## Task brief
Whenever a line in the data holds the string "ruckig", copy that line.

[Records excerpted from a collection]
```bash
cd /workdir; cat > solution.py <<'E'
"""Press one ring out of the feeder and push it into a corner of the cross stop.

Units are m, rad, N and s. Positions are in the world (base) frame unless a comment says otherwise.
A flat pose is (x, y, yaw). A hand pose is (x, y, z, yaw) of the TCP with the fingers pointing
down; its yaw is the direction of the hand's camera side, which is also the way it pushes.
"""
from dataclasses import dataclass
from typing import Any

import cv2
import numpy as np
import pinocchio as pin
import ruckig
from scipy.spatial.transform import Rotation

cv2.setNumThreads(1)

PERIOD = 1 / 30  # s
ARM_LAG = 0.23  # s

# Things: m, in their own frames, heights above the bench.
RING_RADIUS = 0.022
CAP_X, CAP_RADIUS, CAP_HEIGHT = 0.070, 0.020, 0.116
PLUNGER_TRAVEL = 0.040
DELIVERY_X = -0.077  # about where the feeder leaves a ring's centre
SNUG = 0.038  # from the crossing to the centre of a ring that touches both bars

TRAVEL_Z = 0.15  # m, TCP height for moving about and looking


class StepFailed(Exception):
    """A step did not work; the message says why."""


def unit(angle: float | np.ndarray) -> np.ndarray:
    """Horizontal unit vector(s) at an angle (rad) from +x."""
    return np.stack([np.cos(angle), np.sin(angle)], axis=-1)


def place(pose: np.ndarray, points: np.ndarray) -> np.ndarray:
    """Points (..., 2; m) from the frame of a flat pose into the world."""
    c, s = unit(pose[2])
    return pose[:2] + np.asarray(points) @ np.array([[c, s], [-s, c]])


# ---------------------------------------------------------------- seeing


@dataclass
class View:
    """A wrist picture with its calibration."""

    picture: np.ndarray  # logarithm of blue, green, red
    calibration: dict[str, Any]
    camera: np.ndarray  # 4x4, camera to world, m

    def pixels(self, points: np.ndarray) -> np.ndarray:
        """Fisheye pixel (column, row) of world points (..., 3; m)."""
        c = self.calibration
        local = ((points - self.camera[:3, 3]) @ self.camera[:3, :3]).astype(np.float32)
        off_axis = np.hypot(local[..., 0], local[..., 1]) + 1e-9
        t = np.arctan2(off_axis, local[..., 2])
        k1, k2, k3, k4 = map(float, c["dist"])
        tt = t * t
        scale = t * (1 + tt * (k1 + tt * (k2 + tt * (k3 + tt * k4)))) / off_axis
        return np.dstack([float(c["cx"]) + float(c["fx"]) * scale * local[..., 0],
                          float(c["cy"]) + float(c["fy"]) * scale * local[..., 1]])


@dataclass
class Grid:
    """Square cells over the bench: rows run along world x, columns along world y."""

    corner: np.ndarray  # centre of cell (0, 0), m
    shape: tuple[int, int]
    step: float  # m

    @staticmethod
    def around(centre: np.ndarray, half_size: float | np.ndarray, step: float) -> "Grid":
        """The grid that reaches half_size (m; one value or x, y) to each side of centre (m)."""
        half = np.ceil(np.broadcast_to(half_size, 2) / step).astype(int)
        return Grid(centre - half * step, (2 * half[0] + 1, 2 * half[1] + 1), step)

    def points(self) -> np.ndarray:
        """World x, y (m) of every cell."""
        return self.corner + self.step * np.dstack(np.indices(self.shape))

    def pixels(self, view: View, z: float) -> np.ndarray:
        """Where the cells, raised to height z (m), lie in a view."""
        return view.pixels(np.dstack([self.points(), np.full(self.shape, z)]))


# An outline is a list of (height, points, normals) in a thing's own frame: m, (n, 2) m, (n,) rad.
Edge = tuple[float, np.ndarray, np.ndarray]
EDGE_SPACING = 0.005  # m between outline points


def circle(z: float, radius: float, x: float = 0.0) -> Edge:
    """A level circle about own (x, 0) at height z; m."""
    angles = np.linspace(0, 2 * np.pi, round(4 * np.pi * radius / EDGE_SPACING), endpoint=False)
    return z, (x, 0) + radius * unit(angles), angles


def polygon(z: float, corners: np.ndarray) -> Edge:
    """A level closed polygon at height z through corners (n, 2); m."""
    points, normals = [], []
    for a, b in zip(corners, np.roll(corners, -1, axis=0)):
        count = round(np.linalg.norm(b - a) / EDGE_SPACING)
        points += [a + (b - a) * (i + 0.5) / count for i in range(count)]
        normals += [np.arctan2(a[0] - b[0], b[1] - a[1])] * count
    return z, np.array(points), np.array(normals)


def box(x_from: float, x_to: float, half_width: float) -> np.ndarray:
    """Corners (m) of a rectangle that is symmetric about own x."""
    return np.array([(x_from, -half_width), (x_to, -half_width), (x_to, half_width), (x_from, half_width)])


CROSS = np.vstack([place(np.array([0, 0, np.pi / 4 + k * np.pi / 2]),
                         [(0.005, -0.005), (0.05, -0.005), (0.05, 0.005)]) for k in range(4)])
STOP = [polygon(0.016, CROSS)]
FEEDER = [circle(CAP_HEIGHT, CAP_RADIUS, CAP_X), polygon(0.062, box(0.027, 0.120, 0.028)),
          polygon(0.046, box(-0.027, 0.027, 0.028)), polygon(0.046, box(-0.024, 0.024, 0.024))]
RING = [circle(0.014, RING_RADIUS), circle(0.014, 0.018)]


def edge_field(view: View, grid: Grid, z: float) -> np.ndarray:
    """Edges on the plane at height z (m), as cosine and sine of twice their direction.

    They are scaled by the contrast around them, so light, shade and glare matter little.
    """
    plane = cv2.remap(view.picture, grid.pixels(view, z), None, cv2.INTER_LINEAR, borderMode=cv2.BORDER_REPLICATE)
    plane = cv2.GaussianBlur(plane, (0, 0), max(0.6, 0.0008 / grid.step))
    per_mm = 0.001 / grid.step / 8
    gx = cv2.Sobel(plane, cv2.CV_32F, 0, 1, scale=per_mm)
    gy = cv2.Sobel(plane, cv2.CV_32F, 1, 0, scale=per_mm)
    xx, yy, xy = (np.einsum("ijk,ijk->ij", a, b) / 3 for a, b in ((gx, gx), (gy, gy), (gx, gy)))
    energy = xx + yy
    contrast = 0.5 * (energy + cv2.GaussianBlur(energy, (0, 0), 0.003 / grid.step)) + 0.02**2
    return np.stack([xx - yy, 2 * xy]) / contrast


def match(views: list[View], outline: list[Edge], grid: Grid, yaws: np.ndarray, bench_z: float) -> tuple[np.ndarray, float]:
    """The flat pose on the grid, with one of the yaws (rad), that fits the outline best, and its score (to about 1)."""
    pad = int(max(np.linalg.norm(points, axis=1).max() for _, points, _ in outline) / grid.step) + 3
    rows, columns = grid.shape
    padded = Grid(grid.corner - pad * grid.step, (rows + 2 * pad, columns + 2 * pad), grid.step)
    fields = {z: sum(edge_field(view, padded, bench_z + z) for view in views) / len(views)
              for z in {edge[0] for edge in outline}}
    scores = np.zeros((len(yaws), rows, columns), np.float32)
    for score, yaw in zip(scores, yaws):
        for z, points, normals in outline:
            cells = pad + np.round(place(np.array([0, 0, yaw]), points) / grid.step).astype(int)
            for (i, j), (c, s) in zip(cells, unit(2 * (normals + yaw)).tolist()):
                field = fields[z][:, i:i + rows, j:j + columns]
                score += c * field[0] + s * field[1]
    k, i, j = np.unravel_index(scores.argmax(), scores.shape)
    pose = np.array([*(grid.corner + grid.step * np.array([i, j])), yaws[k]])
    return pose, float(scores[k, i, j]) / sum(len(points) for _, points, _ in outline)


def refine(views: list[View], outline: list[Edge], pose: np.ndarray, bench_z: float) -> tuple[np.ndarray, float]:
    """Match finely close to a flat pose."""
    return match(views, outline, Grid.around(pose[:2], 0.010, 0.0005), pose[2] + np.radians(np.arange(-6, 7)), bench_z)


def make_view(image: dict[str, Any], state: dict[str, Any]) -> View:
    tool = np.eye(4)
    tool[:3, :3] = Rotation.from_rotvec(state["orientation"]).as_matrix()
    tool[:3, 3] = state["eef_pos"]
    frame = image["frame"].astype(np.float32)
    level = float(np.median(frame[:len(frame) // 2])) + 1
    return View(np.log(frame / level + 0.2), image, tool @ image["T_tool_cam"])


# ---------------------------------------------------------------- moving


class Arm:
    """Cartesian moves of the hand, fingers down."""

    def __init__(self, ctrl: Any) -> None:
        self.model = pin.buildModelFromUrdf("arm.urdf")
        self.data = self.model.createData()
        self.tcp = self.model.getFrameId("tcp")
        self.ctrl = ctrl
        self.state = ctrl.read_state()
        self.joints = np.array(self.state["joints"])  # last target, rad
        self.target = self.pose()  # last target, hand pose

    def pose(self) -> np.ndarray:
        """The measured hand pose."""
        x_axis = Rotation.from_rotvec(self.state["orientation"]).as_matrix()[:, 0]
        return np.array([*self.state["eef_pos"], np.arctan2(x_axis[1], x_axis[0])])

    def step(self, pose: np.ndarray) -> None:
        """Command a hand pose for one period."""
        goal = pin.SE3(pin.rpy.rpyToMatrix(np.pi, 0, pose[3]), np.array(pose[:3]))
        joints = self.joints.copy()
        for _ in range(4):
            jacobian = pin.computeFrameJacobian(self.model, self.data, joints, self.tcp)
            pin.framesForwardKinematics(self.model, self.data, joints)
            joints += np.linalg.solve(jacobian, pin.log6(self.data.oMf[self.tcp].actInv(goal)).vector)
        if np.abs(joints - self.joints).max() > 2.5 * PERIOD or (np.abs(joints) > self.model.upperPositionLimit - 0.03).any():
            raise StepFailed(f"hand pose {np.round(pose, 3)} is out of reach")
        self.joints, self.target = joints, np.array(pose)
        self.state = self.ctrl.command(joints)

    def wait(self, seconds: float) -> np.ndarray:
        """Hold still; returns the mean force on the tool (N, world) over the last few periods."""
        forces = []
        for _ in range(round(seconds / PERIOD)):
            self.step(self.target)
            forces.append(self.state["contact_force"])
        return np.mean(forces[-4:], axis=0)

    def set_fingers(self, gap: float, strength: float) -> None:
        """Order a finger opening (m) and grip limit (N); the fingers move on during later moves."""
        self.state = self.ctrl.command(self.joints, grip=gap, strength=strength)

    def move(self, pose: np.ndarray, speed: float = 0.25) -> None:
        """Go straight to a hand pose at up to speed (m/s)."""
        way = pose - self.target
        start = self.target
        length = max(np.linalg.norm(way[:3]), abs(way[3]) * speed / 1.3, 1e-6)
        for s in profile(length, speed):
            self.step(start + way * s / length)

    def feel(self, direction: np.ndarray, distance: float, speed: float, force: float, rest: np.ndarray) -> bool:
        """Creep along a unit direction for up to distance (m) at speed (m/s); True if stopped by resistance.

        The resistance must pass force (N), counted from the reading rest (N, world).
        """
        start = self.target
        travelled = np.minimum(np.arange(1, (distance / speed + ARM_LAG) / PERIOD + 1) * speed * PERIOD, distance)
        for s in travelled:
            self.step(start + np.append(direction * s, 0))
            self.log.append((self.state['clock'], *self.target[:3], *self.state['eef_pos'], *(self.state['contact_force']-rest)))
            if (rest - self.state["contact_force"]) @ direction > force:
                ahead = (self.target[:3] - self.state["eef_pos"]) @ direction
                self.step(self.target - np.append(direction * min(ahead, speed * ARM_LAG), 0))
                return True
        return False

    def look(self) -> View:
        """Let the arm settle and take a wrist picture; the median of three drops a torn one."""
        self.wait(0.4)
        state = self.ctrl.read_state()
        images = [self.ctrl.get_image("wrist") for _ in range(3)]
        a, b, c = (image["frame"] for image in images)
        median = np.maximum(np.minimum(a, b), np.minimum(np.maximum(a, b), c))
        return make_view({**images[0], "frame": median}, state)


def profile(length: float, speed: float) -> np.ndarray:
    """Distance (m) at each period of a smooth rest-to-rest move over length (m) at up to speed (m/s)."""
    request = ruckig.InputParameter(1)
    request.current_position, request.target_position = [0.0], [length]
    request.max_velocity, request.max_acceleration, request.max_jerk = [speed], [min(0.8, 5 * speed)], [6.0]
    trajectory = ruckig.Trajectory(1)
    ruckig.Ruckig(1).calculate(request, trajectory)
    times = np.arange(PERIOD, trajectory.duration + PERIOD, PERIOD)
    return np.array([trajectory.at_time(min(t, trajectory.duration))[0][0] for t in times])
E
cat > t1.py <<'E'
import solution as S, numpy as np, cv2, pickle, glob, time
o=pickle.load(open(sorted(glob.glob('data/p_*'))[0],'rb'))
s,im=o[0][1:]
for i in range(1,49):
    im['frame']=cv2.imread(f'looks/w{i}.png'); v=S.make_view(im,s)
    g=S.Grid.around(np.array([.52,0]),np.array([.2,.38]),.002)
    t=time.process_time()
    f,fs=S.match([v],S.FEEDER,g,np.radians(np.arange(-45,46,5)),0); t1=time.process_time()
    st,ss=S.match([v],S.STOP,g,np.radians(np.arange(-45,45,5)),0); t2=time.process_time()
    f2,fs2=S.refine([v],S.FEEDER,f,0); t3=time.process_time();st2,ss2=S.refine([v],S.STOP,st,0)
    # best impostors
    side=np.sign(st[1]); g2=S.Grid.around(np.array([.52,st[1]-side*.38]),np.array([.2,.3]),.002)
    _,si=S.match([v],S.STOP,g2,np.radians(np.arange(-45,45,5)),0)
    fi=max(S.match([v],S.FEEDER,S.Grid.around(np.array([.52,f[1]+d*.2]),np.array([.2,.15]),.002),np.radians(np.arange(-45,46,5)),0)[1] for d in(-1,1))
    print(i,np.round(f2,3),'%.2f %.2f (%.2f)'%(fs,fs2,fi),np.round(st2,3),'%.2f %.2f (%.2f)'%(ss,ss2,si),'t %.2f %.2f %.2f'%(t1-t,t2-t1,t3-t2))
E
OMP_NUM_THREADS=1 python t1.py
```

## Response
import ruckig
    request = ruckig.InputParameter(1)
    trajectory = ruckig.Trajectory(1)
    ruckig.Ruckig(1).calculate(request, trajectory)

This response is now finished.